By Andrew Osborn and Nailia Bagirova
Azerbaijani President Ilham Aliyev hosted talks on Monday with his Turkish counterpart Tayyip Erdogan at which he hinted at the prospect of creating a land corridor between their two countries via Armenia, which opposes the idea.
Erdogan pointedly flew into Azerbaijan’s autonomous Nakhchivan exclave, a strip of territory nestled between Armenia, Iran and Turkey that Ankara and Baku want to link up with rump Azerbaijan by carving out a land corridor that would run through southern Armenia.
Aliyev in 2021 threatened to create such a corridor – that would create a contiguous land bridge between close allies Turkey and Azerbaijan and deprive Armenia of a land border with Iran – “whether Armenia likes it or not.”
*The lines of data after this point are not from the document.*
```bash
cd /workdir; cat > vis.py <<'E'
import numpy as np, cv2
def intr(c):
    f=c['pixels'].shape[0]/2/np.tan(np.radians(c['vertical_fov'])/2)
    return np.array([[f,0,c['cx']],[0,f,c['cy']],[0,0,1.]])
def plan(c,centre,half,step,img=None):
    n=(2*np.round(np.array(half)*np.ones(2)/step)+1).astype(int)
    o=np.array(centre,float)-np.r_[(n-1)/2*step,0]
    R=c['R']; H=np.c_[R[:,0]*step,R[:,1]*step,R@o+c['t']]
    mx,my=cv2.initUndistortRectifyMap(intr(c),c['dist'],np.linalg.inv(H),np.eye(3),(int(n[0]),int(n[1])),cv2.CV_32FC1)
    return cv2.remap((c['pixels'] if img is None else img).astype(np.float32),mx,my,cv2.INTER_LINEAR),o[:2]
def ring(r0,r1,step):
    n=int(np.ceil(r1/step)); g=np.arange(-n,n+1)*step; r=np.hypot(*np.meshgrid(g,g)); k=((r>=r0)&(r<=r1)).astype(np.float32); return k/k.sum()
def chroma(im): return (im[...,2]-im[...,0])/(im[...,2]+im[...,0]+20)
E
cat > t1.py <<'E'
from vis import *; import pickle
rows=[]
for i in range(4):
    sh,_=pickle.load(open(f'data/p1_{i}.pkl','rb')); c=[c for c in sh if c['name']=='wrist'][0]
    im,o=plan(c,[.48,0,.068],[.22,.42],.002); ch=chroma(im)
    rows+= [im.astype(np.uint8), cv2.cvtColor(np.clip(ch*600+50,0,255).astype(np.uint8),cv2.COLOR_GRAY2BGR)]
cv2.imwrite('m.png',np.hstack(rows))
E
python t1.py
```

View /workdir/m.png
The symbolic choice of location for Monday’s talks, less than a week after Azerbaijani forces swept into Nagorno-Karabakh to retake control of the breakaway region, is likely to worry the authorities in Armenia, who have in the past rejected such a land corridor while being theoretically open to restoring severed road and rail links.
At a joint news conference at which neither man took any questions, President Aliyev lamented that Soviet-era authorities had deemed part of what he said should have been territory belonging to the Azerbaijani Soviet republic as land belonging to the Armenian Soviet republic.
“The land link between the main part of Azerbaijan and Nakhchivan (the exclave) was thus cut off,” complained Aliyev.
An influential telegram channel linked to Karabakh Armenians called “Re:public of Artsakh” said Aliyev’s words looked ominous.
“The new target of Azerbaijan and Turkey is Syunik (a province in southern Armenia through which such a corridor would pass). They are already openly declaring it. Active preparations for war are underway,” it said.
Erdogan and Aliyev were due to inspect a newly-modernised military facility in Nakhchivan and to attend a ground-breaking ceremony for a new gas pipeline from Turkey.
Russia, which has military facilities in Armenia and a defence pact with Yerevan, is busy prosecuting its own war in Ukraine. It is at odds with Armenia‘s current prime minister who it deems to be too pro-Western and is keen to further cultivate ties with Baku and Ankara.
Erdogan told the U.N. General Assembly on Tuesday last week, the day that Azerbaijan began its military operation to retake control of Karabakh, that there was what he called “an historic opportunity to build peace” in the South Caucasus region.
“(But) Armenia is not making the most of this historical chance,” Erdogan complained.
“We expect a comprehensive peace agreement between the two countries (Azerbaijan and Armenia) as soon as possible and for promises to be quickly fulfilled, especially on the opening of the Zangezur (land) corridor.”
That was a reference to the terms of a 2020 Russian-brokered ceasefire agreement that ended a 44-day war between Azerbaijan and Armenia that spoke of unblocking economic and transport connections between western Azerbaijan and Nakhchivan, a clause which Baku and Yerevan have since interpreted differently.